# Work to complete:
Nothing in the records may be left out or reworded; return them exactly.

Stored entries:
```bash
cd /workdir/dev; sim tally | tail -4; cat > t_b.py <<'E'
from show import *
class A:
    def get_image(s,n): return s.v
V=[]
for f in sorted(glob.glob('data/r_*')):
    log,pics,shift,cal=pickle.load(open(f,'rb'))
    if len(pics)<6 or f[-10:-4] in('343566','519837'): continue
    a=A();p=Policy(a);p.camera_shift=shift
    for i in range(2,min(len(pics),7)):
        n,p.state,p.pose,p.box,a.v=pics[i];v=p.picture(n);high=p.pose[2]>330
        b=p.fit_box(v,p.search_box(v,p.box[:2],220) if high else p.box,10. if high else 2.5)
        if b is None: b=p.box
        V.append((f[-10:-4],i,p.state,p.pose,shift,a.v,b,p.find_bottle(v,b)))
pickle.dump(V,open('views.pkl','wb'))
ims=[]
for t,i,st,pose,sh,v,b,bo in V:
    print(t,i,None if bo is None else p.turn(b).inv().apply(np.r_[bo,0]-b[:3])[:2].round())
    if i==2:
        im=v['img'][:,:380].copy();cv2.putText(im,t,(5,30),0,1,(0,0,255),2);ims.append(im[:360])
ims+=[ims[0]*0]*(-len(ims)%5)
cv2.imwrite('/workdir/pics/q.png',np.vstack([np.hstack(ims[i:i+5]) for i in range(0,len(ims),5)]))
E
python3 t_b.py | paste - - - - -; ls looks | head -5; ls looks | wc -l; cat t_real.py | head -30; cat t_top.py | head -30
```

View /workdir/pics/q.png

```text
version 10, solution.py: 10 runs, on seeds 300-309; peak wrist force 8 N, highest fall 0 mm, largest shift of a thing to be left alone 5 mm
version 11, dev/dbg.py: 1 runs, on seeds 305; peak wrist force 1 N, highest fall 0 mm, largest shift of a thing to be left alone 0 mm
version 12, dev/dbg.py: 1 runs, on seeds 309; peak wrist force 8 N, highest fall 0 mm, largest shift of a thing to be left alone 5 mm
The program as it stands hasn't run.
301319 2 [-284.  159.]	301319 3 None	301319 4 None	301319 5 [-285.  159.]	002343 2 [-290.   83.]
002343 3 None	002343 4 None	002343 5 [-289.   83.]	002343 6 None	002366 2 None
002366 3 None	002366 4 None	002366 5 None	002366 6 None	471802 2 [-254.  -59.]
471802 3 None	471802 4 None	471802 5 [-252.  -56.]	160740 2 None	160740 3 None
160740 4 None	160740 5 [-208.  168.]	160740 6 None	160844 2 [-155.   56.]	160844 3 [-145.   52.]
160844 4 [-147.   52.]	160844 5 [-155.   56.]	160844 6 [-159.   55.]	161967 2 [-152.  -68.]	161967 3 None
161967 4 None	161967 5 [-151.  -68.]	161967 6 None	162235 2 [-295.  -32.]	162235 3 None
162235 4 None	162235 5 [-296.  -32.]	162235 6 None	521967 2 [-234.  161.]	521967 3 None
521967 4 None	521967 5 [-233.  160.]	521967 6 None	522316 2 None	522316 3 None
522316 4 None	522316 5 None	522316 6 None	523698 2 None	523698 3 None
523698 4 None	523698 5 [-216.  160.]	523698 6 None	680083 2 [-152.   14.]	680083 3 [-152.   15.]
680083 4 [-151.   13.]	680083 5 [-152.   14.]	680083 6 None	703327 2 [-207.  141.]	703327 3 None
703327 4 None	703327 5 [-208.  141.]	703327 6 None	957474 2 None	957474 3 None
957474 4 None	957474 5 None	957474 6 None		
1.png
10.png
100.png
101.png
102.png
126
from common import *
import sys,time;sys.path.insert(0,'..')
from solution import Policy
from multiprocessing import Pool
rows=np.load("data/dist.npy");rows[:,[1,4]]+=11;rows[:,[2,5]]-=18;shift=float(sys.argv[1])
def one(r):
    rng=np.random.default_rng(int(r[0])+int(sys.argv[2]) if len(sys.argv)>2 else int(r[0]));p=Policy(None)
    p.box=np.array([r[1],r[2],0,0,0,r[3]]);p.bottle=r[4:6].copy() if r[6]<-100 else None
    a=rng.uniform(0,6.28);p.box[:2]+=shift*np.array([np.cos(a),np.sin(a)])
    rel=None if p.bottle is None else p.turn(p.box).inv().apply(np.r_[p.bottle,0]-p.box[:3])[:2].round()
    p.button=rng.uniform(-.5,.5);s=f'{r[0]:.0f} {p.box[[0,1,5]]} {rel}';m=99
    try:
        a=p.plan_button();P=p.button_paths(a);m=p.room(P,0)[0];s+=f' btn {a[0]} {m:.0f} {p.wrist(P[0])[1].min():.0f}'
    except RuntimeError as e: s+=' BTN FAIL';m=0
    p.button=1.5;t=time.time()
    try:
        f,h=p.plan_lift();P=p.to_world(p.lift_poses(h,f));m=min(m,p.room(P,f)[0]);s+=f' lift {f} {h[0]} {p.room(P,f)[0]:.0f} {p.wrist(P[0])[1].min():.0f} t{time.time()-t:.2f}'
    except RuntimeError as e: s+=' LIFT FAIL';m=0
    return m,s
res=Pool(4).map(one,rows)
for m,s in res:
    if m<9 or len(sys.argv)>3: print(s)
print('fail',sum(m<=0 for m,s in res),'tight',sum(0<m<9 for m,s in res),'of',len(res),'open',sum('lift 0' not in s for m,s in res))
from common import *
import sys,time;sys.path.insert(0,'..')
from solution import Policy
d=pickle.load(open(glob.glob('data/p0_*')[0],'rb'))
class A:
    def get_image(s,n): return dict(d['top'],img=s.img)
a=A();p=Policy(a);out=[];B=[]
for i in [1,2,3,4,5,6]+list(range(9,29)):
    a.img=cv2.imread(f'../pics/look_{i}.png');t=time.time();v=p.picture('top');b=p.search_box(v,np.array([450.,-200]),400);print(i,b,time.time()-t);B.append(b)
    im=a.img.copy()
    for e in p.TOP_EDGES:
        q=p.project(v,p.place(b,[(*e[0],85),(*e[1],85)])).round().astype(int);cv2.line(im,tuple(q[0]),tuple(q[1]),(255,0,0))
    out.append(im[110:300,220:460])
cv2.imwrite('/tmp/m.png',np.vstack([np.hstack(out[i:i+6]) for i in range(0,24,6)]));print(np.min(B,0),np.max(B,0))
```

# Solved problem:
```bash
cd /workdir/dev; sim tally | tail -4; cat > t_b.py <<'E'
from show import *
class A:
    def get_image(s,n): return s.v
V=[]
for f in sorted(glob.glob('data/r_*')):
    log,pics,shift,cal=pickle.load(open(f,'rb'))
    if len(pics)<6 or f[-10:-4] in('343566','519837'): continue
    a=A();p=Policy(a);p.camera_shift=shift
    for i in range(2,min(len(pics),7)):
        n,p.state,p.pose,p.box,a.v=pics[i];v=p.picture(n);high=p.pose[2]>330
        b=p.fit_box(v,p.search_box(v,p.box[:2],220) if high else p.box,10. if high else 2.5)
        if b is None: b=p.box
        V.append((f[-10:-4],i,p.state,p.pose,shift,a.v,b,p.find_bottle(v,b)))
pickle.dump(V,open('views.pkl','wb'))
ims=[]
for t,i,st,pose,sh,v,b,bo in V:
    print(t,i,None if bo is None else p.turn(b).inv().apply(np.r_[bo,0]-b[:3])[:2].round())
    if i==2:
        im=v['img'][:,:380].copy();cv2.putText(im,t,(5,30),0,1,(0,0,255),2);ims.append(im[:360])
ims+=[ims[0]*0]*(-len(ims)%5)
cv2.imwrite('/workdir/pics/q.png',np.vstack([np.hstack(ims[i:i+5]) for i in range(0,len(ims),5)]))
E
python3 t_b.py | paste - - - - -; ls looks | head -5; ls looks | wc -l; cat t_real.py | head -30; cat t_top.py | head -30
```

View /workdir/pics/q.png

```text
version 10, solution.py: 10 runs, on seeds 300-309; peak wrist force 8 N, highest fall 0 mm, largest shift of a thing to be left alone 5 mm
version 11, dev/dbg.py: 1 runs, on seeds 305; peak wrist force 1 N, highest fall 0 mm, largest shift of a thing to be left alone 0 mm
version 12, dev/dbg.py: 1 runs, on seeds 309; peak wrist force 8 N, highest fall 0 mm, largest shift of a thing to be left alone 5 mm
The program as it stands hasn't run.
301319 2 [-284.  159.]	301319 3 None	301319 4 None	301319 5 [-285.  159.]	002343 2 [-290.   83.]
002343 3 None	002343 4 None	002343 5 [-289.   83.]	002343 6 None	002366 2 None
002366 3 None	002366 4 None	002366 5 None	002366 6 None	471802 2 [-254.  -59.]
471802 3 None	471802 4 None	471802 5 [-252.  -56.]	160740 2 None	160740 3 None
160740 4 None	160740 5 [-208.  168.]	160740 6 None	160844 2 [-155.   56.]	160844 3 [-145.   52.]
160844 4 [-147.   52.]	160844 5 [-155.   56.]	160844 6 [-159.   55.]	161967 2 [-152.  -68.]	161967 3 None
161967 4 None	161967 5 [-151.  -68.]	161967 6 None	162235 2 [-295.  -32.]	162235 3 None
162235 4 None	162235 5 [-296.  -32.]	162235 6 None	521967 2 [-234.  161.]	521967 3 None
521967 4 None	521967 5 [-233.  160.]	521967 6 None	522316 2 None	522316 3 None
522316 4 None	522316 5 None	522316 6 None	523698 2 None	523698 3 None
523698 4 None	523698 5 [-216.  160.]	523698 6 None	680083 2 [-152.   14.]	680083 3 [-152.   15.]
680083 4 [-151.   13.]	680083 5 [-152.   14.]	680083 6 None	703327 2 [-207.  141.]	703327 3 None
703327 4 None	703327 5 [-208.  141.]	703327 6 None	957474 2 None	957474 3 None
957474 4 None	957474 5 None	957474 6 None		
1.png
10.png
100.png
101.png
102.png
126
from common import *
import sys,time;sys.path.insert(0,'..')
from solution import Policy
from multiprocessing import Pool
rows=np.load("data/dist.npy");rows[:,[1,4]]+=11;rows[:,[2,5]]-=18;shift=float(sys.argv[1])
def one(r):
    rng=np.random.default_rng(int(r[0])+int(sys.argv[2]) if len(sys.argv)>2 else int(r[0]));p=Policy(None)
    p.box=np.array([r[1],r[2],0,0,0,r[3]]);p.bottle=r[4:6].copy() if r[6]<-100 else None
    a=rng.uniform(0,6.28);p.box[:2]+=shift*np.array([np.cos(a),np.sin(a)])
    rel=None if p.bottle is None else p.turn(p.box).inv().apply(np.r_[p.bottle,0]-p.box[:3])[:2].round()
    p.button=rng.uniform(-.5,.5);s=f'{r[0]:.0f} {p.box[[0,1,5]]} {rel}';m=99
    try:
        a=p.plan_button();P=p.button_paths(a);m=p.room(P,0)[0];s+=f' btn {a[0]} {m:.0f} {p.wrist(P[0])[1].min():.0f}'
    except RuntimeError as e: s+=' BTN FAIL';m=0
    p.button=1.5;t=time.time()
    try:
        f,h=p.plan_lift();P=p.to_world(p.lift_poses(h,f));m=min(m,p.room(P,f)[0]);s+=f' lift {f} {h[0]} {p.room(P,f)[0]:.0f} {p.wrist(P[0])[1].min():.0f} t{time.time()-t:.2f}'
    except RuntimeError as e: s+=' LIFT FAIL';m=0
    return m,s
res=Pool(4).map(one,rows)
for m,s in res:
    if m<9 or len(sys.argv)>3: print(s)
print('fail',sum(m<=0 for m,s in res),'tight',sum(0<m<9 for m,s in res),'of',len(res),'open',sum('lift 0' not in s for m,s in res))
from common import *
import sys,time;sys.path.insert(0,'..')
from solution import Policy
d=pickle.load(open(glob.glob('data/p0_*')[0],'rb'))
class A:
    def get_image(s,n): return dict(d['top'],img=s.img)
a=A();p=Policy(a);out=[];B=[]
for i in [1,2,3,4,5,6]+list(range(9,29)):
    a.img=cv2.imread(f'../pics/look_{i}.png');t=time.time();v=p.picture('top');b=p.search_box(v,np.array([450.,-200]),400);print(i,b,time.time()-t);B.append(b)
    im=a.img.copy()
    for e in p.TOP_EDGES:
        q=p.project(v,p.place(b,[(*e[0],85),(*e[1],85)])).round().astype(int);cv2.line(im,tuple(q[0]),tuple(q[1]),(255,0,0))
    out.append(im[110:300,220:460])
cv2.imwrite('/tmp/m.png',np.vstack([np.hstack(out[i:i+6]) for i in range(0,24,6)]));print(np.min(B,0),np.max(B,0))
```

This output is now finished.